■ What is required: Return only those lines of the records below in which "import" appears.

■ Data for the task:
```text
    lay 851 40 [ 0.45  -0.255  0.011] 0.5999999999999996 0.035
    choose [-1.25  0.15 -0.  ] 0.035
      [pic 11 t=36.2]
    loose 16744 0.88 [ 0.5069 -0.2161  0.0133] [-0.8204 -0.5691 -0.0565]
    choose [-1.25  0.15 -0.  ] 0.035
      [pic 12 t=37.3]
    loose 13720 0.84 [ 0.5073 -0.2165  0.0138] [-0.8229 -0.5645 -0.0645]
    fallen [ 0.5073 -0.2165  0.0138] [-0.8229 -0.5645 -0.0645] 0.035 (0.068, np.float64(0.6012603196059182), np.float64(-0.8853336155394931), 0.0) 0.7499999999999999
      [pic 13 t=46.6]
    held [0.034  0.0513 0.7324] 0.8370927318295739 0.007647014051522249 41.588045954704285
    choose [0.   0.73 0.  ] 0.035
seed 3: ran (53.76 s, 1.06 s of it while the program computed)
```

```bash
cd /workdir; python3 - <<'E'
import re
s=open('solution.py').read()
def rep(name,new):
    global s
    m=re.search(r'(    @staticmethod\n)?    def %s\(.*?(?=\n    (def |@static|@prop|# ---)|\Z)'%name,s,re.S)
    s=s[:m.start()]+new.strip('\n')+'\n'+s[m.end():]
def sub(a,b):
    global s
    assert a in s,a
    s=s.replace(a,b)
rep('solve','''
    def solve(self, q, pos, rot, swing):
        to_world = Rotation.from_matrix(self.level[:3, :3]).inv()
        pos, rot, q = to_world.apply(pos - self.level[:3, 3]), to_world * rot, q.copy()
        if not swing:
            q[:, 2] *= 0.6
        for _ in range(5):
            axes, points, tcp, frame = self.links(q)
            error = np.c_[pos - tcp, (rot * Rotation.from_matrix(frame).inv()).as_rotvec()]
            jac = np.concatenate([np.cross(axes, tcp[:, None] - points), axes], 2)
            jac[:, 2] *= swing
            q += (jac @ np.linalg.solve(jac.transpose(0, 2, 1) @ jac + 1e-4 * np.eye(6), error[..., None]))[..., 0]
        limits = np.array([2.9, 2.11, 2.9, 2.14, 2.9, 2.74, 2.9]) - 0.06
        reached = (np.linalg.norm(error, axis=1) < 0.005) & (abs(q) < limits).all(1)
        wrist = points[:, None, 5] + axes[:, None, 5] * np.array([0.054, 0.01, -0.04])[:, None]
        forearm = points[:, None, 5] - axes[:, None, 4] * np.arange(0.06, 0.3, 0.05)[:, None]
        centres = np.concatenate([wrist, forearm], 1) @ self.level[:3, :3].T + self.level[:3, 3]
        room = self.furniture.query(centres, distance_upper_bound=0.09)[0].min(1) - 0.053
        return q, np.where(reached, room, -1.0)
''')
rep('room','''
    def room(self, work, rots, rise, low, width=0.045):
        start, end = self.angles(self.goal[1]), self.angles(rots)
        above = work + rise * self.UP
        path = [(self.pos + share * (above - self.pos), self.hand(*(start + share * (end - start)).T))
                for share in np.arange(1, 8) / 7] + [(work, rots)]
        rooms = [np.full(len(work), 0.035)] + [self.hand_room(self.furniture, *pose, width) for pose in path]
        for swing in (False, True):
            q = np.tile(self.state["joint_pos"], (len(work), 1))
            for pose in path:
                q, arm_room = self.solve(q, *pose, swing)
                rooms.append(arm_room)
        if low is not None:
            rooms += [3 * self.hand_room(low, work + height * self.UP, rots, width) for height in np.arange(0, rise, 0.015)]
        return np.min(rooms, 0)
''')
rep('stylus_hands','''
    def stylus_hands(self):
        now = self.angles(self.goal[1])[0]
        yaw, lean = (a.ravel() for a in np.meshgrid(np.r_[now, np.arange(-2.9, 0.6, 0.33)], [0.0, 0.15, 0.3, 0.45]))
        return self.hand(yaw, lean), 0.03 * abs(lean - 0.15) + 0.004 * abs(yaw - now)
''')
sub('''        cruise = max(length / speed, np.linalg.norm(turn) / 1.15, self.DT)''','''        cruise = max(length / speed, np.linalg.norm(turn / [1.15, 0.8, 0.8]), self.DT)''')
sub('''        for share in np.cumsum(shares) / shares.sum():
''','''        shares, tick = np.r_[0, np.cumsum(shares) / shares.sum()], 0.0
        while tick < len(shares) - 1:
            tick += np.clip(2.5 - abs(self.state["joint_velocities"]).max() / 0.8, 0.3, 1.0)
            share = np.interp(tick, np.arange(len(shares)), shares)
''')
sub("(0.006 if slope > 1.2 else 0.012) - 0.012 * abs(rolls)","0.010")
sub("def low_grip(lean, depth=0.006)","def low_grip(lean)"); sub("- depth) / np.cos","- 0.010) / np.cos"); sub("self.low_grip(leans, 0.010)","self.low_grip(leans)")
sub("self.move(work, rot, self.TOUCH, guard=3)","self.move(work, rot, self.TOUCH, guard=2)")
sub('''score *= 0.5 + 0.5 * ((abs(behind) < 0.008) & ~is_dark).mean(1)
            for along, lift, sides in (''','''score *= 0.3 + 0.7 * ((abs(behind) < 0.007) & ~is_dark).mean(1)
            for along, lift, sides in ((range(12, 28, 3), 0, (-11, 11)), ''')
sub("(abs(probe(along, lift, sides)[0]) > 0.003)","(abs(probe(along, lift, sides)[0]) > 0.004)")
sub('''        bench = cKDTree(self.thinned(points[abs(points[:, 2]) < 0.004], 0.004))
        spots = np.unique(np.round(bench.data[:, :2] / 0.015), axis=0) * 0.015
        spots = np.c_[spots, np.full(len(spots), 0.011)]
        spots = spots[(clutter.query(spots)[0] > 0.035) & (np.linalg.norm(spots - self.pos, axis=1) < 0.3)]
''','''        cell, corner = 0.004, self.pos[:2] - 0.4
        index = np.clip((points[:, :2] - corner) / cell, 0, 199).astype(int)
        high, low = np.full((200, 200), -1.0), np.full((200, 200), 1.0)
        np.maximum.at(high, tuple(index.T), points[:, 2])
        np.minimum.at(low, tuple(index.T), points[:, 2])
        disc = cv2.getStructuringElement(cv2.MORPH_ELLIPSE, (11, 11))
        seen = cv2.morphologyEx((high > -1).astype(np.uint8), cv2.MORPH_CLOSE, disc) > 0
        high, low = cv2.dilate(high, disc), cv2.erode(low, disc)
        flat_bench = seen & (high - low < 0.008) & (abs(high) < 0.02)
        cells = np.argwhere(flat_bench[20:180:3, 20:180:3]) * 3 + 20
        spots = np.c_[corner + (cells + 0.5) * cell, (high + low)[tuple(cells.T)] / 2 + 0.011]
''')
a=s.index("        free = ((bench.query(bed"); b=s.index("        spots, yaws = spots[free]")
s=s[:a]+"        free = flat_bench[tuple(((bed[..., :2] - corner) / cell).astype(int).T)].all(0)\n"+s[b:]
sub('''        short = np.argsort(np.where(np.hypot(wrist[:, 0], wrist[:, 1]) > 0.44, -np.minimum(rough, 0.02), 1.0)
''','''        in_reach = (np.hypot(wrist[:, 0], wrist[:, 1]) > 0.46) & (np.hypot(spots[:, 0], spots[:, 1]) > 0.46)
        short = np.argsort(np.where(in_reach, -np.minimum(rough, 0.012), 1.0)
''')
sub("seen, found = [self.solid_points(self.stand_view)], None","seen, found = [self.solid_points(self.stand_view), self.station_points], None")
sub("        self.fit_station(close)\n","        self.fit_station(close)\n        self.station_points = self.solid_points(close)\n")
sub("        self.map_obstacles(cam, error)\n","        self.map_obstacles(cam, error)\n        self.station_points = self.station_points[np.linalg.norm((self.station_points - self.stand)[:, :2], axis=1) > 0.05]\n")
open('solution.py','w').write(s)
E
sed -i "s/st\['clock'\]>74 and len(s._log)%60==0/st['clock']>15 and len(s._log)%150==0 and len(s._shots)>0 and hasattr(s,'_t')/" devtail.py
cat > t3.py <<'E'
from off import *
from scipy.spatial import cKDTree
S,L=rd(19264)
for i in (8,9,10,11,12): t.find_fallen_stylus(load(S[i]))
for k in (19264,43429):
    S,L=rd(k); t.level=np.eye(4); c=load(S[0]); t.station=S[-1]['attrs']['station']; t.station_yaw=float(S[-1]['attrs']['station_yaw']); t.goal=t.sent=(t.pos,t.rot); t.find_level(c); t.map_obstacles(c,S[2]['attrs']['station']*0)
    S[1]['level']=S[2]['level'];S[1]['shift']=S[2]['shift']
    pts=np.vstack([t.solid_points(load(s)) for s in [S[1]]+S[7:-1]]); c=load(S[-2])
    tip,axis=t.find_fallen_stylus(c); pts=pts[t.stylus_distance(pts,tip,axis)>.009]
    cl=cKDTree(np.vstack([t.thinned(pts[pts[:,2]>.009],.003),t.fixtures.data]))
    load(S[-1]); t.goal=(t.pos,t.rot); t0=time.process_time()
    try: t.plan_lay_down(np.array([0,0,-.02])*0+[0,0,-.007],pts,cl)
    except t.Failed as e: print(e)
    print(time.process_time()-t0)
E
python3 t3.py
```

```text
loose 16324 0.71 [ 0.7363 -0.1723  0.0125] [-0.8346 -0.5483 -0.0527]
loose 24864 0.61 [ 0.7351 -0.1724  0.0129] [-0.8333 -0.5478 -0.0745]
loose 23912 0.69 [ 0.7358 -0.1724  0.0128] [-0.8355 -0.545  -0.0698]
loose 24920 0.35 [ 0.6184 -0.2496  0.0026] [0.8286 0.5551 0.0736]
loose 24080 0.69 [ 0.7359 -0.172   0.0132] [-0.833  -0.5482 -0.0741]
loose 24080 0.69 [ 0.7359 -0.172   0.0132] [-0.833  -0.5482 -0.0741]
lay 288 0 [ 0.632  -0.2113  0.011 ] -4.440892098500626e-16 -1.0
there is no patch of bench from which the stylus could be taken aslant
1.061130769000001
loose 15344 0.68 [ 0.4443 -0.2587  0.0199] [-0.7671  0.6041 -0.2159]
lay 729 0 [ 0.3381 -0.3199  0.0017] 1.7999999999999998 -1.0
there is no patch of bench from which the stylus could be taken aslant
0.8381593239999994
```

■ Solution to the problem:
import re
from off import *
from scipy.spatial import cKDTree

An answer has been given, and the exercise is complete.